A similar scheme is reasonably evident in the federal legislation S 700, the Endangered Species Recovery Act, where the trigger is endangered species habitat. Under the bill, the government can designate your land as habitat for anything they consider endangered and the value of your land plummets. You could sell it for pennies on the dollar (assuming you would want to), but who wants that kind of loss? So, what do you do?

Here comes that white knight again; “Hi I’m from the government (more than likely a land trust acting as real estate broker for the government) and I’m here to help you!” Under their scheme, they will pay the landowner to restore or create habitat, but they must put together a 30-year plan of action to save the critters called a Qualified Perpetual Habitat Protection Agreement. In return, the landowner gets a recovery credit on their taxes for five years and the Secretary of Agriculture, and/or State and/or Defense gets to be their land partner forever!

It has long been believed that the majority of land trusts exist primarily to execute government land acquisition programs. The land trusts offer easements in specific target areas, purchasing outright pivotal sections, all the while shrinking the tax base. This inevitably results in higher taxes, which in turn force more landowners into the easement trap and on and on.

As the purchases proliferate, the problem worsens until the remaining properties restricted by easements become impossible to sell on the open market, leaving the land trust as the only buyer even remotely interested. Seeing the handwriting on the wall, the landowner cuts his losses and accepts whatever the trust will pay just to get out from under the burden, usually at a fraction of its original value.

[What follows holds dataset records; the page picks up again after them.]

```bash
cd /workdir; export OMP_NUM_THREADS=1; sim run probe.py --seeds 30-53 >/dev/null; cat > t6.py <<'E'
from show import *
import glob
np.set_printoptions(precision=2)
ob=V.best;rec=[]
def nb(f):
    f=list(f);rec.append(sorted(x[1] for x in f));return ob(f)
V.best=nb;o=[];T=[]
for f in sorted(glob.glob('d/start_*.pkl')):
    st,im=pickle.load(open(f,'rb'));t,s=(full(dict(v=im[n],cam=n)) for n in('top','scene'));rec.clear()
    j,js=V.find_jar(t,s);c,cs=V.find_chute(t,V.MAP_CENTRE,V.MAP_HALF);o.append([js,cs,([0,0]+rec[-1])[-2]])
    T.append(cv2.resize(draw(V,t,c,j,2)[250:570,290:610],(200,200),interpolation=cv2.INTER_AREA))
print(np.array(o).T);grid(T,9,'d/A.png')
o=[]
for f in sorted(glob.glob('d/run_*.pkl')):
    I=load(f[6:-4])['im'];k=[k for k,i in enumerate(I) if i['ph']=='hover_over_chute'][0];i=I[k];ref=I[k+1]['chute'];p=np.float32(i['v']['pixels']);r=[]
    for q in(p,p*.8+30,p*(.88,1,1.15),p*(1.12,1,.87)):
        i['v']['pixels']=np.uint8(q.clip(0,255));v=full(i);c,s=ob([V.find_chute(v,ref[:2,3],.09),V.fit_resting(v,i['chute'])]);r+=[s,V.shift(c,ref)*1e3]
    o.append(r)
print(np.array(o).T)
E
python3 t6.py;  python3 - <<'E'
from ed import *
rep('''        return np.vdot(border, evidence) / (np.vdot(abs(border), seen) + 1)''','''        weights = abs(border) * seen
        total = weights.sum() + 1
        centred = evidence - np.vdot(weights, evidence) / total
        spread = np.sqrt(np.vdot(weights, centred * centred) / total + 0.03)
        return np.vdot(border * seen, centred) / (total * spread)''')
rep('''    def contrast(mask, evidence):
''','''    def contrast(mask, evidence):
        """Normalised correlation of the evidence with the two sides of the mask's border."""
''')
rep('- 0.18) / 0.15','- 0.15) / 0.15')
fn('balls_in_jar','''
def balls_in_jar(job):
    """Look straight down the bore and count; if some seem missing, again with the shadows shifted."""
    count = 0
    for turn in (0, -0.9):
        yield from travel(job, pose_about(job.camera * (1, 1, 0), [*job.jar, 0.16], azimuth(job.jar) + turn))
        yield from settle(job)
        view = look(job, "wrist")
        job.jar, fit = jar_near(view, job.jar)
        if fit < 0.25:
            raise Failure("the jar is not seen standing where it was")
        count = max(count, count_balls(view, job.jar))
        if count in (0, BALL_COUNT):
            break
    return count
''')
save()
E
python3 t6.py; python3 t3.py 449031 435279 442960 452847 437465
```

An interesting and disturbing fact concerning these easements and the ultimate outright purchase by the trusts, is the joining of the split estate. When an easement is granted, part of the bundle of rights that exist in property are split between two parties. The rights to develop or log or graze, whatever is stipulated, now belong to the trust; the remainder belongs to you. However, when the trust that held the easement buys the land, the split estate is now joined and the result is to extinguish the easement!

The trust is now able to do whatever they please with the land without any restriction. Land that could not be logged or developed can now be, in theory, used to build a 20-story hotel. There have been cases where shoreline property, which was once restricted by easements, was developed in this fashion.

There are always two sides to the story, but the white paint on this knight’s horse is mere watercolor running off in the rain, as more and more land is restricted. The result is a further erosion of our resource production capabilities, making us more and more dependent upon other countries for the very natural resources that we have in abundance.